Млечный путь. Вопреки - страница 47



– Девчата, а что-то на столе пусто, чего-то не хватает, а чего не пойму. Мария Алексеевна достала из шкафчика стопочки, а Борис вынул из пакета бутылочку коньяка и поставил её на стол рядом с графином, в котором алела наливочка.

– Ну вот, теперь другое дело, это как букет цветов на столе, глаз радует. Ну, что девчата – продолжал он – вам крепенькую или сладенькую?

Они захотели наливочки. Аппетит нагуляли отменный. Кирюшка поел быстрее всех и принялся за парное молоко, чашка которого стояла перед ним на столе. Губы чёрные, а усики от молока белые. Допив всё до капельки, чтобы не оставлять свою силу на дне чашки, как говорила ему Мария Алексеевна, он пошёл в комнату, полежать на кровати и посмотреть мультики, которые шли в это время по телевизору. Василий Николаевич, довольный, по его выражению, фронтом выполненной работы, предложил тост за женщин. Чокнулись дружно. Настроение у всех было приподнятое. Мария Алексеевна, намотавшись за день, так подытожив прошедший день, ушла отдыхать. Мужчины, ведя свои разговоры о сенокосе, вывозке сена, которая скоро должна начаться и о разном другом, вышли под навес, где Василий Николаевич курил. Ирина собрала со стола посуду, помыла и попросила Бориса помочь ей донести Кирюшку, которого и из пушки уже не добудишься. Василий Николаевич предложил не тревожить мальца и оставить здесь, но Ирина подумала, что оставив его здесь, она останется наедине с Борисом, но она к этому не была готова.

Борис поднял его на руки, и они пошли, спотыкаясь, слегка пьяненькие. Уложив внука на кровати и раздев его, она вышла с Борисом в другую комнату, которая была напротив их двери, оставив двери в обе комнаты открытыми. Полубессонные предыдущие ночи, волнения, усталость и наливочка подкосили её силы. Она почувствовала, как у неё слипаются веки, ноги стали тяжелыми, а спина деревянной и ей хочется только одного, дойти до постели и спать, спать. Она вяло и почти сонно, еле держась на ногах, попросила его утром перейти в их комнату, когда она уйдёт пораньше, чтобы помочь, Марии Алексеевне, а то Кирюшка проснётся и может испугаться, что её нет. Борис, видя её состояние, нежно обнял за плечи, прижал её голову к груди и, поцеловав в щёчку, пожелал ей спокойной ночи.

Ирине стало легче на душе. Она понимала, что была не одна, ощущала его желание помочь, ей так необходимо было сейчас сильное плечо, на которое она могла опереться. Она уже засыпала, а в душе поднялась волна благодарности к этому человеку, которого ей в трудную минуту жизни, послал бог.

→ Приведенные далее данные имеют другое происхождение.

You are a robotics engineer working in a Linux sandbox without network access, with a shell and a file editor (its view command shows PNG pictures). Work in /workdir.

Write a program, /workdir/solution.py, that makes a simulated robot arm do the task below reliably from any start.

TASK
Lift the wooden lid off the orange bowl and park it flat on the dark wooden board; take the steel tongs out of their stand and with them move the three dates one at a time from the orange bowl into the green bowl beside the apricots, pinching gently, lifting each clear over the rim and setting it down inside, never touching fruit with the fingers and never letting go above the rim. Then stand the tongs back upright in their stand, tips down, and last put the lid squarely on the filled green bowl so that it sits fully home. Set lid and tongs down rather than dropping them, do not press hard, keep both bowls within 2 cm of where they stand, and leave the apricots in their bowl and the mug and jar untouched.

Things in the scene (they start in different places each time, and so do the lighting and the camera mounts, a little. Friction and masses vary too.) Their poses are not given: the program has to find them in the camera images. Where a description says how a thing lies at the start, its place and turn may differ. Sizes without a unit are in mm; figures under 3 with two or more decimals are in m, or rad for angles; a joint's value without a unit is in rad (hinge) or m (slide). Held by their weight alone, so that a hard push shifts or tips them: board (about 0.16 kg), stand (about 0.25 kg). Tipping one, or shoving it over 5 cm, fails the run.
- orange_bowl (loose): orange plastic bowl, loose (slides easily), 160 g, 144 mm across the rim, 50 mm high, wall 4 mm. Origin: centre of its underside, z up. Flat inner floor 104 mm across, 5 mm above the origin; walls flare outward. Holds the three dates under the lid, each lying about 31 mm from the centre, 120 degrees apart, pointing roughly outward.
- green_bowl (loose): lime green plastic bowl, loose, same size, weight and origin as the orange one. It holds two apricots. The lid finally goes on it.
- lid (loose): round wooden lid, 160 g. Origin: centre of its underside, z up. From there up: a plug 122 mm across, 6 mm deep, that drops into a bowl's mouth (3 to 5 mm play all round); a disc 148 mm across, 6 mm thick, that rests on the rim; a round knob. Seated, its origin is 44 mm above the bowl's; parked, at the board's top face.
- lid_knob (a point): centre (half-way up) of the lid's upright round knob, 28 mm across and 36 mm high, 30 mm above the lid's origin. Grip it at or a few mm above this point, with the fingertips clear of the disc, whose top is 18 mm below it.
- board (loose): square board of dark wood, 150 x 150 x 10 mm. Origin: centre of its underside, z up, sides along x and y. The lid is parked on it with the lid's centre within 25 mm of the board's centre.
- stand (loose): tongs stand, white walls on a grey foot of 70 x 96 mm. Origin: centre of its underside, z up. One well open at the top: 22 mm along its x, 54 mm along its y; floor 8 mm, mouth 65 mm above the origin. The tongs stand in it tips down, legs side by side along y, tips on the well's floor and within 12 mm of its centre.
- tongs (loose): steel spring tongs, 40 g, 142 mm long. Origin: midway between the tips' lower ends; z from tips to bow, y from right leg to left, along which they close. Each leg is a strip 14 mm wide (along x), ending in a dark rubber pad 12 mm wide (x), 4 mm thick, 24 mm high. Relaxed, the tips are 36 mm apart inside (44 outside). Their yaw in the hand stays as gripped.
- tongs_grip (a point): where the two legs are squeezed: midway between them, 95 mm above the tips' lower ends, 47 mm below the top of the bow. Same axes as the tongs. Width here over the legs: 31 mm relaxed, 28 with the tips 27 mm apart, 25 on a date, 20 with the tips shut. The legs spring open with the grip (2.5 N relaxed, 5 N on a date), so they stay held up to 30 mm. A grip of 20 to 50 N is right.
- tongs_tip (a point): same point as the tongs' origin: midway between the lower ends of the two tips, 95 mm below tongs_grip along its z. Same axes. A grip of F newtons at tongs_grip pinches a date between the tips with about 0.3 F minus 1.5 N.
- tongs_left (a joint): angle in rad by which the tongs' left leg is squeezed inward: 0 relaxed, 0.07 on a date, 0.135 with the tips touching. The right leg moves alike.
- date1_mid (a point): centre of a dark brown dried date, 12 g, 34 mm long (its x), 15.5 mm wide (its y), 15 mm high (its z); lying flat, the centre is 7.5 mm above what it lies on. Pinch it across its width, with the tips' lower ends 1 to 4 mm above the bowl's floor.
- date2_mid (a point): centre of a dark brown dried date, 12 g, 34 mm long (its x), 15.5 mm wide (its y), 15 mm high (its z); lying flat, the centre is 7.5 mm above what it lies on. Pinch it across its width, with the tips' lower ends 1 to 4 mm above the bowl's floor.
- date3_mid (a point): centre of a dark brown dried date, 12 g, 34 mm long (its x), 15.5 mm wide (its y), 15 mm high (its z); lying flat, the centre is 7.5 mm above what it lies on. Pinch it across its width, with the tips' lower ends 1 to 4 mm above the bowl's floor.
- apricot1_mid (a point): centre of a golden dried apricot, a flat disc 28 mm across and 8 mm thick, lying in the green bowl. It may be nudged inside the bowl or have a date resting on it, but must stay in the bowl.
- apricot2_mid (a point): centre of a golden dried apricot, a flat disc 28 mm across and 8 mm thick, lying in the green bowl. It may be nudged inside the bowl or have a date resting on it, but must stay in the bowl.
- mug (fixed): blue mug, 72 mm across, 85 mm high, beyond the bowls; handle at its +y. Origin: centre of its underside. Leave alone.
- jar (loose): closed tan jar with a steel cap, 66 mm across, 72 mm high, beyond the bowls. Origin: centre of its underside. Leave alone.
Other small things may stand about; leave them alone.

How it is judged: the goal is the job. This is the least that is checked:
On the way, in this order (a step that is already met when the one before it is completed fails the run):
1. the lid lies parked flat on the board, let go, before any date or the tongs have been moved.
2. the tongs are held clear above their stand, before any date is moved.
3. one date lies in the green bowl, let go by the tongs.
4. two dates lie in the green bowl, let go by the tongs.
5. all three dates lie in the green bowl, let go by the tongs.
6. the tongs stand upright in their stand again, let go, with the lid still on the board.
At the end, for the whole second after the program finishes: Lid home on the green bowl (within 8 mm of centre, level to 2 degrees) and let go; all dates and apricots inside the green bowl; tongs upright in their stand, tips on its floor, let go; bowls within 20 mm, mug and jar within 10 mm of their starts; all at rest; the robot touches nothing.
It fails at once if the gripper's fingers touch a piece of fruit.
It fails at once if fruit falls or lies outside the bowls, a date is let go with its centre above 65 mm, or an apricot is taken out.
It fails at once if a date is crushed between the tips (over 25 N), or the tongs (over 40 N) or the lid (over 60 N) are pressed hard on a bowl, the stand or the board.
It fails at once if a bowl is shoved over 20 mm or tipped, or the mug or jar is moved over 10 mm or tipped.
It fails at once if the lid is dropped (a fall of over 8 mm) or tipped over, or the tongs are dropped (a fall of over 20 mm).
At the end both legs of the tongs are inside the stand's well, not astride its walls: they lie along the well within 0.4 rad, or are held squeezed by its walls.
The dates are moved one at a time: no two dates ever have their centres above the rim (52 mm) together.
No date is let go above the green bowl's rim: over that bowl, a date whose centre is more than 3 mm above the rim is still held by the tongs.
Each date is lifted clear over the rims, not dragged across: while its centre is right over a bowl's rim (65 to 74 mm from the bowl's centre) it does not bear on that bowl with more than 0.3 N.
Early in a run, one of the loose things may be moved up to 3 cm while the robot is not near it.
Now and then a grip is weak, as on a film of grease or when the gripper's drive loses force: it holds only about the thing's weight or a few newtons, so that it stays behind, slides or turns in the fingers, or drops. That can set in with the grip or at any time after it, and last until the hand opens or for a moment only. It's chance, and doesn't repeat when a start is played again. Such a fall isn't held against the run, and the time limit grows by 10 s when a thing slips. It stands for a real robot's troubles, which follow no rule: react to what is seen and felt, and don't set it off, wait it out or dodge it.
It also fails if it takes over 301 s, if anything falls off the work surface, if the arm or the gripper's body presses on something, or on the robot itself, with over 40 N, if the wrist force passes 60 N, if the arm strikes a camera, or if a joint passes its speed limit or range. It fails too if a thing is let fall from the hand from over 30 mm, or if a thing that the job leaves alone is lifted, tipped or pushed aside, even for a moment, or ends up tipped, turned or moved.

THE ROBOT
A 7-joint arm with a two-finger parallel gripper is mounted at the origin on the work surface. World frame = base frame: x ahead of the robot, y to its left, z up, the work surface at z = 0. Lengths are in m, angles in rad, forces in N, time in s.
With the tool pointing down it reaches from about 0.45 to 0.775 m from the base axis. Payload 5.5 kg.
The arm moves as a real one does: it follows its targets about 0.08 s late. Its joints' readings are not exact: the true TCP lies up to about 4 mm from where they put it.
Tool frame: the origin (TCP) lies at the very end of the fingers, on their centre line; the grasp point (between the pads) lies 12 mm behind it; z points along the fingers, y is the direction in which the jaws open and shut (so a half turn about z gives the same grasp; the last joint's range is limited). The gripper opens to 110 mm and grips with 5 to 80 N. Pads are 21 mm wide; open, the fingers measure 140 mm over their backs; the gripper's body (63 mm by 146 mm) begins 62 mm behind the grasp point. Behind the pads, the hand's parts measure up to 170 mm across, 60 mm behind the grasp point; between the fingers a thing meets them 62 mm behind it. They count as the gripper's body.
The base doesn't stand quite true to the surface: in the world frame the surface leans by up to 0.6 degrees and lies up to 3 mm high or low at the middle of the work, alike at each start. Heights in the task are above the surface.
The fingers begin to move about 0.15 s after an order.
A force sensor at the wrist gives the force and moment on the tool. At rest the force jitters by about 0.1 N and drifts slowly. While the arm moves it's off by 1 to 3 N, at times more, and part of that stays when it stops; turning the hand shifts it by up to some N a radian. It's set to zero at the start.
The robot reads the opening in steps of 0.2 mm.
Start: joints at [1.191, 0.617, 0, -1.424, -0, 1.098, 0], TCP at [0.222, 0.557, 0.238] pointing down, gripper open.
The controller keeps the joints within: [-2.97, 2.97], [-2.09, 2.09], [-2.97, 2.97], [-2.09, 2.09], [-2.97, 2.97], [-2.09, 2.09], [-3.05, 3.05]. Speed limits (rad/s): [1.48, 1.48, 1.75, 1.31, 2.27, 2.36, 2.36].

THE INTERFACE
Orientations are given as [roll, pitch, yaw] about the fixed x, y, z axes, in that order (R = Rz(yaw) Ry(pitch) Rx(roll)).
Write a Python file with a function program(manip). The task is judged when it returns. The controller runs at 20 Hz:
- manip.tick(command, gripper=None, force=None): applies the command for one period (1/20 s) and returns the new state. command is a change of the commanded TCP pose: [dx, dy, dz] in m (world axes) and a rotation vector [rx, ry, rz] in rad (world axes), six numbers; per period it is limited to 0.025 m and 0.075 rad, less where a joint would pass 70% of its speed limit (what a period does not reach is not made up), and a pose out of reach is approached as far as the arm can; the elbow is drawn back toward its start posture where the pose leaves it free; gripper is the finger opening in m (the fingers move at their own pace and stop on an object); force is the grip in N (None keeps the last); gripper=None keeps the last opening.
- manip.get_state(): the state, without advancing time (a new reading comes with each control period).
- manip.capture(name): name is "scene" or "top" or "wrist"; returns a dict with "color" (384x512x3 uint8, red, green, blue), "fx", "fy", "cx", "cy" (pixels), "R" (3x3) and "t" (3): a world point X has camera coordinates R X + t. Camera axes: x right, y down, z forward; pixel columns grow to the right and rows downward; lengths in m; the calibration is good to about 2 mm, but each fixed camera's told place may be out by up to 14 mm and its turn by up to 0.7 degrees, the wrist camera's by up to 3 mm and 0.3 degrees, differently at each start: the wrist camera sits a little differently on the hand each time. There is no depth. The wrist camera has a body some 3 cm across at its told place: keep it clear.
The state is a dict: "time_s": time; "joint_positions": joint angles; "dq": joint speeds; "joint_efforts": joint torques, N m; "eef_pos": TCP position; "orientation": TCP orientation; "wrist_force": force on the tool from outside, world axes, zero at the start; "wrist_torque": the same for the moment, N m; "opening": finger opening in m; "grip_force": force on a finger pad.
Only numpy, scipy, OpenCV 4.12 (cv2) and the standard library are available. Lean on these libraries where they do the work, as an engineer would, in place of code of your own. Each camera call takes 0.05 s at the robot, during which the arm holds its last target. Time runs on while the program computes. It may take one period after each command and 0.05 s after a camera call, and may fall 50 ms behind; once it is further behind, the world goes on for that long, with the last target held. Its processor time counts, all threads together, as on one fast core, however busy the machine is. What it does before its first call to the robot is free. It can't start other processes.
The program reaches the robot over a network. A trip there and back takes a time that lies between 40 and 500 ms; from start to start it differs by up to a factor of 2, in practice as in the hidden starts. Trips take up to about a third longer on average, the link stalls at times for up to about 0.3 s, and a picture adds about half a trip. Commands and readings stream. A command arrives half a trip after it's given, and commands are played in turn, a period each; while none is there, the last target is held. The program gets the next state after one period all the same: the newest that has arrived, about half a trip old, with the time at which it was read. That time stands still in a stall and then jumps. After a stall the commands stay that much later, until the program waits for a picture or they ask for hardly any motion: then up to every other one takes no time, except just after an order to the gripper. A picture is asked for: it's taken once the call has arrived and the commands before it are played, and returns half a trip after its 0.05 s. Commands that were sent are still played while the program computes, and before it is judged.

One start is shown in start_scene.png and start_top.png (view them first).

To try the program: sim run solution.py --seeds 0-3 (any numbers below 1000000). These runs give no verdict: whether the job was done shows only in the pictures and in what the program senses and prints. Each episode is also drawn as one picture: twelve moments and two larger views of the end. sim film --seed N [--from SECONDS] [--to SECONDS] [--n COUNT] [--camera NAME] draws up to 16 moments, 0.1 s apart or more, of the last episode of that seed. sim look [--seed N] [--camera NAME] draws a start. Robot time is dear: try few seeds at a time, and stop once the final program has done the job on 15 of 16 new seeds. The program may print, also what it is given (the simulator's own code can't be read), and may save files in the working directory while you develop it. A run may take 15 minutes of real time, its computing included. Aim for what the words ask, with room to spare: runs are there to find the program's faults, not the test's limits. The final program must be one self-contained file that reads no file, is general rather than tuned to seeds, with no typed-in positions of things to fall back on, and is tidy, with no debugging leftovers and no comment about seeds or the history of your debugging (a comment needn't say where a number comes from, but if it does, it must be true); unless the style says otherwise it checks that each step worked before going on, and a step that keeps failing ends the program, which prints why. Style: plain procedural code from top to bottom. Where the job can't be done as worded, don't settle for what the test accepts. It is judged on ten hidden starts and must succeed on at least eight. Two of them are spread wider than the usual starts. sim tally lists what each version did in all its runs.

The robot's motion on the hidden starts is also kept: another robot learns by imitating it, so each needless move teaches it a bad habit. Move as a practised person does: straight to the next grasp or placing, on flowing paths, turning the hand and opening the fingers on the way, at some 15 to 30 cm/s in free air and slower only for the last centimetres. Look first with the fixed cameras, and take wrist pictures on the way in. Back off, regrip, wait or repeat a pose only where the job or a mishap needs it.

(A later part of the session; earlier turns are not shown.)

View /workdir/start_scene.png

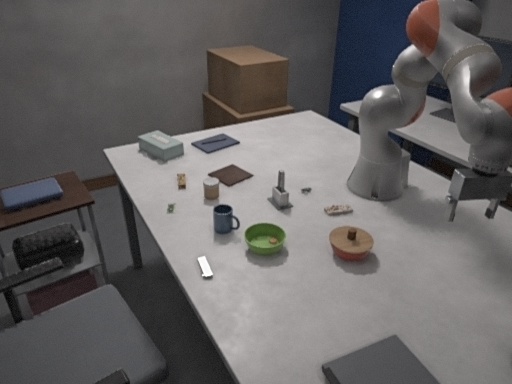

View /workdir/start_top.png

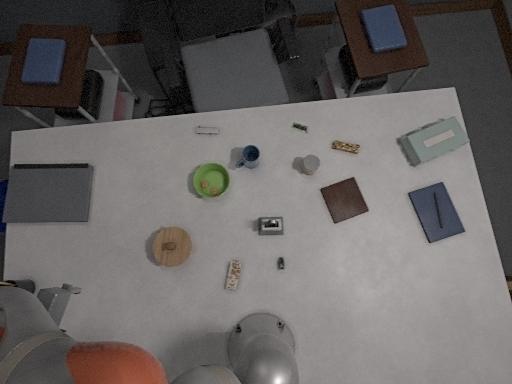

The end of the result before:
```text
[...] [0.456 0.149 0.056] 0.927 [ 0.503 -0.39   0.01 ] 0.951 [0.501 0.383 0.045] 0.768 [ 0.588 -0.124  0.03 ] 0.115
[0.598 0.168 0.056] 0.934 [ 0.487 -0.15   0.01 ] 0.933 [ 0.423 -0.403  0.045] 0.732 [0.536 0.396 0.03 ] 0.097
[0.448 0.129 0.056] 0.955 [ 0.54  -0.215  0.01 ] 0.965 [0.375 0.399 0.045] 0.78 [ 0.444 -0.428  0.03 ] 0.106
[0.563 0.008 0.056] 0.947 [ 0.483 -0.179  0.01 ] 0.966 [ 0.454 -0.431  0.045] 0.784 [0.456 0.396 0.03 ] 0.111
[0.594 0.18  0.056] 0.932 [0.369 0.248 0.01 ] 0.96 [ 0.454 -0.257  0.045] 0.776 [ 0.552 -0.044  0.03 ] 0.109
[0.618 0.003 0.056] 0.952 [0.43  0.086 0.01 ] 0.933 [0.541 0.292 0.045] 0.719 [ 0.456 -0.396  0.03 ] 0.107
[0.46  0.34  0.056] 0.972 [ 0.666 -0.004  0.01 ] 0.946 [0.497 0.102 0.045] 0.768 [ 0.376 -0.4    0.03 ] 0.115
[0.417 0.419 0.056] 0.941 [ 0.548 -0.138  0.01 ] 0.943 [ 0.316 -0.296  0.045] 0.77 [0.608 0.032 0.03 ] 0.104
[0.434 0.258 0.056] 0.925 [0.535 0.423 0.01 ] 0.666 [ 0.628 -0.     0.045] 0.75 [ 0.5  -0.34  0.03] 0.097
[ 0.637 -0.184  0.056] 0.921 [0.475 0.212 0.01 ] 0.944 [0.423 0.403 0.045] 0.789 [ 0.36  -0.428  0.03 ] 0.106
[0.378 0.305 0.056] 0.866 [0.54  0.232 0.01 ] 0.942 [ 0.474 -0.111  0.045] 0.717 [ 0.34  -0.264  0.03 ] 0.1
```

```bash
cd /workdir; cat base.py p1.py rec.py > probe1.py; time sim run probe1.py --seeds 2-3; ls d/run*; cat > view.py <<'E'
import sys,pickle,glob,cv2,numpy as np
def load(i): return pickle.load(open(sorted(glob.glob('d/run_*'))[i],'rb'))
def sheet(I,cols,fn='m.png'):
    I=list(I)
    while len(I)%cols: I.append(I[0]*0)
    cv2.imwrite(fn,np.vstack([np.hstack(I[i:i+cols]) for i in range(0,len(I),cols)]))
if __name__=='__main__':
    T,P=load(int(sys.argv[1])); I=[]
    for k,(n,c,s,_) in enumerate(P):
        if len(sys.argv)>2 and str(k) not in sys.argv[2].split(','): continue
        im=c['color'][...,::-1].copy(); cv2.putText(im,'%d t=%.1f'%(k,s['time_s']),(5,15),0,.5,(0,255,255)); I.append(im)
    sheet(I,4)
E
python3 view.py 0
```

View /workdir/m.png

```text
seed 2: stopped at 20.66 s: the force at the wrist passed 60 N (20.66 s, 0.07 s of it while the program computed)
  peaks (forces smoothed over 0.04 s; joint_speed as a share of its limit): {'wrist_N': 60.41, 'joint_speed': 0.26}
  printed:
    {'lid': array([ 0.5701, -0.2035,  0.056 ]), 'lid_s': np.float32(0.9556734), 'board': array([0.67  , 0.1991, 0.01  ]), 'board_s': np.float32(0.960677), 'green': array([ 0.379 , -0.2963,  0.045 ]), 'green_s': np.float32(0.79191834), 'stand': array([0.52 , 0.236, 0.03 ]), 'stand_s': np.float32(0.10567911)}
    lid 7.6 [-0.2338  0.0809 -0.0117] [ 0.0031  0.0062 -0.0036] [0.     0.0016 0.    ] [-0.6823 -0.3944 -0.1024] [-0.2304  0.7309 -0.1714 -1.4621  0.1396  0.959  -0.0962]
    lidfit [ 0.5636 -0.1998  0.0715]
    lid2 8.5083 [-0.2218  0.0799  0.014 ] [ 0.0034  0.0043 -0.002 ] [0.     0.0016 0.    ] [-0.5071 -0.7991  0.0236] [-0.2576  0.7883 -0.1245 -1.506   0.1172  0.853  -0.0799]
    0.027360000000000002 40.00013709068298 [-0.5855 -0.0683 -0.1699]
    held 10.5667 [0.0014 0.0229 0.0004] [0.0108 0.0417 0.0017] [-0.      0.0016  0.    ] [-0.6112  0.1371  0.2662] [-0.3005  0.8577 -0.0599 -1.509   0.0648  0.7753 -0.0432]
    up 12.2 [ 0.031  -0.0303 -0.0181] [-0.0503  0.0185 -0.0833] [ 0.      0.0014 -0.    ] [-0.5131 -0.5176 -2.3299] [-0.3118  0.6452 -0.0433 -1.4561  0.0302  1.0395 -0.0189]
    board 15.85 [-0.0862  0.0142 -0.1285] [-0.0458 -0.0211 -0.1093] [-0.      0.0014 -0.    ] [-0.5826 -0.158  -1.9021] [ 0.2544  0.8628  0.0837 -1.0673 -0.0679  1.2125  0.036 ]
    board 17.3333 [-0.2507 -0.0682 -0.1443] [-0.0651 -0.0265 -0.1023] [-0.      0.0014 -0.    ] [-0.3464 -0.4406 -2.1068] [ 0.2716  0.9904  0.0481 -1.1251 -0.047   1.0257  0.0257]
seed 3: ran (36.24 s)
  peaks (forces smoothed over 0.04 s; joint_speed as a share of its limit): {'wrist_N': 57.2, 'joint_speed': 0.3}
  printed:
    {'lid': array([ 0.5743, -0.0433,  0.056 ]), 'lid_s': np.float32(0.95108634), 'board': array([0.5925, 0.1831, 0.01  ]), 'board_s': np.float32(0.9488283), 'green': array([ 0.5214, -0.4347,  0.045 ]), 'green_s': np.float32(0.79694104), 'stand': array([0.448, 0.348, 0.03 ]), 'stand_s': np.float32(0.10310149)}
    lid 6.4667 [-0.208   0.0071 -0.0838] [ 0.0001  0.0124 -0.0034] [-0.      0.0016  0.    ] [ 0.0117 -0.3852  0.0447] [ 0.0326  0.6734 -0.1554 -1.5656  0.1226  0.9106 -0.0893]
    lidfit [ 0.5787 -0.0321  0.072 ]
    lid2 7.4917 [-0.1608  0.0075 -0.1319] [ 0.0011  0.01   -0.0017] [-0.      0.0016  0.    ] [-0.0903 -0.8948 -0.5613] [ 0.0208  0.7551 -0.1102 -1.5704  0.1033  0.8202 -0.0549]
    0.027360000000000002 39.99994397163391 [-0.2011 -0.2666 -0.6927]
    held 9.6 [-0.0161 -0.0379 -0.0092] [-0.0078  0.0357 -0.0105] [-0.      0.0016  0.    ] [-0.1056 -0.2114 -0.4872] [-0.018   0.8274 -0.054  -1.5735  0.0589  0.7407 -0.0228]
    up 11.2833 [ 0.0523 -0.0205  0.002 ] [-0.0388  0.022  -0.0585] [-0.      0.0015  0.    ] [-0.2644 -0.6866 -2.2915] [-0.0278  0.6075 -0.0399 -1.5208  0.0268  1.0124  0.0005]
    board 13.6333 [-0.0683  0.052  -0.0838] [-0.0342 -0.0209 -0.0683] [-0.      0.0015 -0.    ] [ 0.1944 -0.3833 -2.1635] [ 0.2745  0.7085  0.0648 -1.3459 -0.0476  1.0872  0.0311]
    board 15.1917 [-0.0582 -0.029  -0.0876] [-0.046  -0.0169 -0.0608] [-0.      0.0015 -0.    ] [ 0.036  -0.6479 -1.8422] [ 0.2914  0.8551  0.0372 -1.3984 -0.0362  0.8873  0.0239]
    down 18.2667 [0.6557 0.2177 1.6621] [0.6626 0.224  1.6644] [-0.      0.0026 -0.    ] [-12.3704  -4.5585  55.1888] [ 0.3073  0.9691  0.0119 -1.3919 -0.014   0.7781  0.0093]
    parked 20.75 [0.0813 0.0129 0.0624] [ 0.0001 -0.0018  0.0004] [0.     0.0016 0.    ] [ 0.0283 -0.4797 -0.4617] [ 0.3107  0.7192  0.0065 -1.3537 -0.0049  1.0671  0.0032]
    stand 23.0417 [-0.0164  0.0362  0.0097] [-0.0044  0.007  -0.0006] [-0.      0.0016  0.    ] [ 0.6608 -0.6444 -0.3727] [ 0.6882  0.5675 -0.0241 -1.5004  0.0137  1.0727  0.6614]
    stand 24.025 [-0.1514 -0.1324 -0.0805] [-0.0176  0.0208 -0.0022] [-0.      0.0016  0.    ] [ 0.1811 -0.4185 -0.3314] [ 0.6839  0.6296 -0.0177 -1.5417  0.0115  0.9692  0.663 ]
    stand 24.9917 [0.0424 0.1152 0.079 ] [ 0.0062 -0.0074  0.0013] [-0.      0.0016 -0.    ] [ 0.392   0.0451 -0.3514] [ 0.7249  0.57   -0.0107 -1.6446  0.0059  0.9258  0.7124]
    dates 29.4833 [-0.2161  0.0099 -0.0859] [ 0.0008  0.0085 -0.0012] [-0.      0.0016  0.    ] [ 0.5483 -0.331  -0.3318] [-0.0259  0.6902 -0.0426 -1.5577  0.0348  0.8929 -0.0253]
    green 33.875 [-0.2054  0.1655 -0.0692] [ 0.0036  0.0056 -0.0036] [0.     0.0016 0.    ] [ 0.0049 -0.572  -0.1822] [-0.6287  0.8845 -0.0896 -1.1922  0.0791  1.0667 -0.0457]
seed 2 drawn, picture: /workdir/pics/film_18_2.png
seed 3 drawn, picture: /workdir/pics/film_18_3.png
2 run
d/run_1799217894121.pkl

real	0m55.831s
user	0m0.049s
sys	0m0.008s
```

Борис лежал на кровати, закинув руки за голову, и мысленно нанизывал на нитку, как бусинки, каждую минуту, проведённую с Ириной. Каждый её взгляд, обращённый к нему, был ли он ласковым или строгим, укоризненным, счастливым или печальным, чем-то озабоченным или устремленным в свои глубинные мысли. Он сразу чувствовал её уход от реальности, взгляд её становился отрешенным, и она смотрела сосредоточенно в одну точку. В такие моменты он остро ощущал, как всё его существо стремилось удержать её здесь, приласкать, стереть с лица тень грусти, которая не покидала её надолго. Он открылся своему чувству, он нежил и лелеял свою любовь, оберегая от нечаянных падений, как раненную птицу, заново учившуюся летать. Любое прикосновение к Ирине, губами, рукой или взглядом, доставляло ему радость, наполнявшую его давно забытыми ощущениями. Воспоминания уносили его в далёкие-далёкие годы, которые с каждым днём приближались к нему всё ближе и ближе и становились явью. Его не пугала мысль о том, что будет, когда она уедет, ведь рано или поздно это случится. Бережно по крупицам он станет беречь малейшие воспоминания о ней. У самого сердца он всегда будет носить это ожерелье, перекатывая жемчужинку за жемчужинкой. Он знал, что его любовь навсегда останется с ним. Невыразимая нежность проникла в каждую клеточку его существа. Мысль, что через полтора дня он будет снова рядом с любимой, не давала уснуть. Грусть тихо легла рядом и, ласково поглаживая лоб и волосы, потихонечку убаюкала.